Wie Angela Merkel Deutschland umbaut.

Orell Füssli
296 Seiten
€ 21,95

Ja, endlich, dachte ich, als ich davon erfuhr, dass die Publizistin Gertrud Höhler ein Buch über Angela Merkel geschrieben hat. Endlich, nach so vielen Jahren, die Angela Merkel nun Kanzlerin ist, schreibt mit Gertrud Höhler eine namhafte Kennerin der Politszene über sie und wird öffentlich wahrgenommen. Überfällig ist dieses Buch über eine, sagen wir, Ausnahme-Kanzlerin. Angela Merkel ist die erste Frau im Kanzleramt, Ostdeutsche zudem. Schon das macht sie in dieser Position besonders, ob man nun will oder nicht.

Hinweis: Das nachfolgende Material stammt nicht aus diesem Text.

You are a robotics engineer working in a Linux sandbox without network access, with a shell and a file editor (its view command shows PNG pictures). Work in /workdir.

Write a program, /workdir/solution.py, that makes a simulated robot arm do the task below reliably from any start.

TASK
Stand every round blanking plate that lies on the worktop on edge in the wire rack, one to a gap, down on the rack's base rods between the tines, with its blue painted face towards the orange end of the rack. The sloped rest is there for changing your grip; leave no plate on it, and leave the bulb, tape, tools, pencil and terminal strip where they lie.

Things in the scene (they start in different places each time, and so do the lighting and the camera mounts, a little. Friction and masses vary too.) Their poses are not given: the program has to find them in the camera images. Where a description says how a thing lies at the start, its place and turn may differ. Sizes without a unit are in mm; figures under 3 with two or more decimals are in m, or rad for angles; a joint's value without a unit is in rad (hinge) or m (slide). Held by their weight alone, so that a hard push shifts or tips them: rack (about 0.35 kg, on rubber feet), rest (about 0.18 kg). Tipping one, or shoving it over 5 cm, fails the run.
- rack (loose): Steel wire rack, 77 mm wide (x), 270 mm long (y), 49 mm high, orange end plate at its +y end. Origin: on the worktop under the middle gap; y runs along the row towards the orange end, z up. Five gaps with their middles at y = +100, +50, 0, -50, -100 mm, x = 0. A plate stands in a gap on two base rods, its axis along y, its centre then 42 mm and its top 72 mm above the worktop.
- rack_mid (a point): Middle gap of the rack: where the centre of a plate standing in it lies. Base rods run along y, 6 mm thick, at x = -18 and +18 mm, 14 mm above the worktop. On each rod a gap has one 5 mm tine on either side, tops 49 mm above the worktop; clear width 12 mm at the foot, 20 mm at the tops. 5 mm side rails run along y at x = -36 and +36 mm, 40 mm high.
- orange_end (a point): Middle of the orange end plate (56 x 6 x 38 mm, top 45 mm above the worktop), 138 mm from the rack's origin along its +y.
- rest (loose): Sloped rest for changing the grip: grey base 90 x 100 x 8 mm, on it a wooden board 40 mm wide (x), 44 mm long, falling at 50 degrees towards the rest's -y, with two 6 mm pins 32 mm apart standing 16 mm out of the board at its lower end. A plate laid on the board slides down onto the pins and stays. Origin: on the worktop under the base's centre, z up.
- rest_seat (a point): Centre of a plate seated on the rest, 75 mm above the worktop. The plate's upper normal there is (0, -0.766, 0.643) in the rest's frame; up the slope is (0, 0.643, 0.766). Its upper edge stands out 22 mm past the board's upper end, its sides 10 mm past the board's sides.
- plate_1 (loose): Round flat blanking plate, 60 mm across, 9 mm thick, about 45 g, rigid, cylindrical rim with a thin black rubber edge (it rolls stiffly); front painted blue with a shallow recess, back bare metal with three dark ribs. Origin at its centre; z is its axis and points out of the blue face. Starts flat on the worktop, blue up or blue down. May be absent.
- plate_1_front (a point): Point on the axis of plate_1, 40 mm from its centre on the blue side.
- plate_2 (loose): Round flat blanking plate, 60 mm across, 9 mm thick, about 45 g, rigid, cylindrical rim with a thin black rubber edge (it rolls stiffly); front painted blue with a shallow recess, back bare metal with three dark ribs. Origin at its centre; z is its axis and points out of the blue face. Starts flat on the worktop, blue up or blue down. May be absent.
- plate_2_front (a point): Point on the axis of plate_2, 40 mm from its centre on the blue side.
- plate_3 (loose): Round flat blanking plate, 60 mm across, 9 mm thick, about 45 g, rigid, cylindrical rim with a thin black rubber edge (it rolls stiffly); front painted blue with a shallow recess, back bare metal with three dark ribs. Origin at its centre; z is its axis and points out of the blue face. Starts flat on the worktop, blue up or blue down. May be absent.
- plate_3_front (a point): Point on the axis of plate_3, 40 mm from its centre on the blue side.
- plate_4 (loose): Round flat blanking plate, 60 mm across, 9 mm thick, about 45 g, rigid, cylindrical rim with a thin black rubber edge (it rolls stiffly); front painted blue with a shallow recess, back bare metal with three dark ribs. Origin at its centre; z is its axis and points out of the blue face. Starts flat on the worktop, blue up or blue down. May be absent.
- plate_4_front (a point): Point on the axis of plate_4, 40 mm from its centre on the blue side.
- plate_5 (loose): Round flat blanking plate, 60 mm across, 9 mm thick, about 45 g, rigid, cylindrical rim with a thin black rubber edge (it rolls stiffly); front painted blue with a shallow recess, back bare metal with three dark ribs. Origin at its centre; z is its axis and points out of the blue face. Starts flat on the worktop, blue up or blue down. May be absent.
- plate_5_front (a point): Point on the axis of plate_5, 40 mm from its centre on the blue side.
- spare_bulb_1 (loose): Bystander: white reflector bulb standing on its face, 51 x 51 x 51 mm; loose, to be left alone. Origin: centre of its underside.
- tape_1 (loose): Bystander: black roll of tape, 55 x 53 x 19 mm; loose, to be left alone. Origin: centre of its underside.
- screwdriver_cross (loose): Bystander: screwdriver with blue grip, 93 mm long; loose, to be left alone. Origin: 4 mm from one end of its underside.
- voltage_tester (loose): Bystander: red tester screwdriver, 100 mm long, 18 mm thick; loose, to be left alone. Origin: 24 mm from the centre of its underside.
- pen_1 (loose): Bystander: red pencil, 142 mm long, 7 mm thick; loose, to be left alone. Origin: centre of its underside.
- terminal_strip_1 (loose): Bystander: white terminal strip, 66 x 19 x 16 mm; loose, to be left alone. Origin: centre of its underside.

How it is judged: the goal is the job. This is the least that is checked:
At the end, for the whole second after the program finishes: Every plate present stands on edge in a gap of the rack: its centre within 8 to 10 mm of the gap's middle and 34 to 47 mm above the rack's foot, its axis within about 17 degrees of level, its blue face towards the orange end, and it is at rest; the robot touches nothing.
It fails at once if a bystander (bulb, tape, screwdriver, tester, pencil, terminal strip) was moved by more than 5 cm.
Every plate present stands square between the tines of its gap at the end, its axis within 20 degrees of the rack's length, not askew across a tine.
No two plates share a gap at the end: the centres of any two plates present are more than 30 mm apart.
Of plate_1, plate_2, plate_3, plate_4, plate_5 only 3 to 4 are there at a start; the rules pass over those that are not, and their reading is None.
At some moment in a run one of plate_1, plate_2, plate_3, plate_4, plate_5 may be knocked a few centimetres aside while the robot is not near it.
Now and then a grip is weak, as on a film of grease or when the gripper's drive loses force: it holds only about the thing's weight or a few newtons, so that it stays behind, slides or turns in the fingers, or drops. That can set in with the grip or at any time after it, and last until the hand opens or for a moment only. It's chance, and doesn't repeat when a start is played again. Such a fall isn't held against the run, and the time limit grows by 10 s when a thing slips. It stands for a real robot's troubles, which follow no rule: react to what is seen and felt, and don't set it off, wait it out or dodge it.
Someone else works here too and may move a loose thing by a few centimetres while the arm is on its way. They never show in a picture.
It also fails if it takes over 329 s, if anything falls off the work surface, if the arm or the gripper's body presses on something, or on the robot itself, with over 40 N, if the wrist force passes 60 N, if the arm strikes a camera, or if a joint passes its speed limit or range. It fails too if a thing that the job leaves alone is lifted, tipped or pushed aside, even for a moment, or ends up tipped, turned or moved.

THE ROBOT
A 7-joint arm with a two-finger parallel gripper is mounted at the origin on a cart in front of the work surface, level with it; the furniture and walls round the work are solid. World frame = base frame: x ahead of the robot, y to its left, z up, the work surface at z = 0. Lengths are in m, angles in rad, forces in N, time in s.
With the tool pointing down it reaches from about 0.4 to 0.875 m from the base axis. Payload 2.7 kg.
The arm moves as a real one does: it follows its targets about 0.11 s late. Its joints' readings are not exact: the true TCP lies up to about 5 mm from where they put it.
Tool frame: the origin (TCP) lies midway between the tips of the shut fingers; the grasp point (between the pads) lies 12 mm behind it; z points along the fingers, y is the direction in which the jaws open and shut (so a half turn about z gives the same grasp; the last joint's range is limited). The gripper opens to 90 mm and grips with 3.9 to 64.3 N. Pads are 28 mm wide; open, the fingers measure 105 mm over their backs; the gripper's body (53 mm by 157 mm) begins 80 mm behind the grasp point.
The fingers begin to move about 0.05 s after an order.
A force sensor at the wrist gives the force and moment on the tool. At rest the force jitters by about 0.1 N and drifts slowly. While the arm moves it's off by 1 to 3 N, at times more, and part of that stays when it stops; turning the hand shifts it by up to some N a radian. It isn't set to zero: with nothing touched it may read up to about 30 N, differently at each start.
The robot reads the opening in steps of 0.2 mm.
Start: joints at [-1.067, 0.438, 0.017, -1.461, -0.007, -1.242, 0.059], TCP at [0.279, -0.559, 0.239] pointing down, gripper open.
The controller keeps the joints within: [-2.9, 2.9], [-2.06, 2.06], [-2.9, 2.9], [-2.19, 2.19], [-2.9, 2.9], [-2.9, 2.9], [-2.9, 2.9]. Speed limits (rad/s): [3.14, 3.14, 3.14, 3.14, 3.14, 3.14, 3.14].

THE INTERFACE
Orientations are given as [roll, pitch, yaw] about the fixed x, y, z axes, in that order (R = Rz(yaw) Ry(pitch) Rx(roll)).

Und dann, im Laufe ihrer Amtszeit, kristallisierte sich ein Regierungsstil heraus, den wir von keinem ihrer Vorgänger kannten und den Gertrud Höhler unter Aufbietung jahrzehntelanger Erfahrung im politischen Geschäft nun akribisch seziert.

Dass sie Frau Merkel damit keinen Gefallen tut, ist vorher klar, spätestens aber, wenn man die knapp 300 Seiten gelesen hat und verstanden hat, dass laut Höhler das „System M“ nach den Prinzipien der Geheimhaltung und des Schweigens funktioniert. Dass die Presse bei Erscheinen des Buches die Autorin ins Kreuzverhör nahm ob der Frage, welche persönliche Rechnung sie mit Frau Merkel denn noch zu begleichen habe, ist lächerlich. Höhlers Aussagen machen durchweg einen fundierten, vor allem aber einen gründlich recherchierten und sachlich vorgetragenen Eindruck.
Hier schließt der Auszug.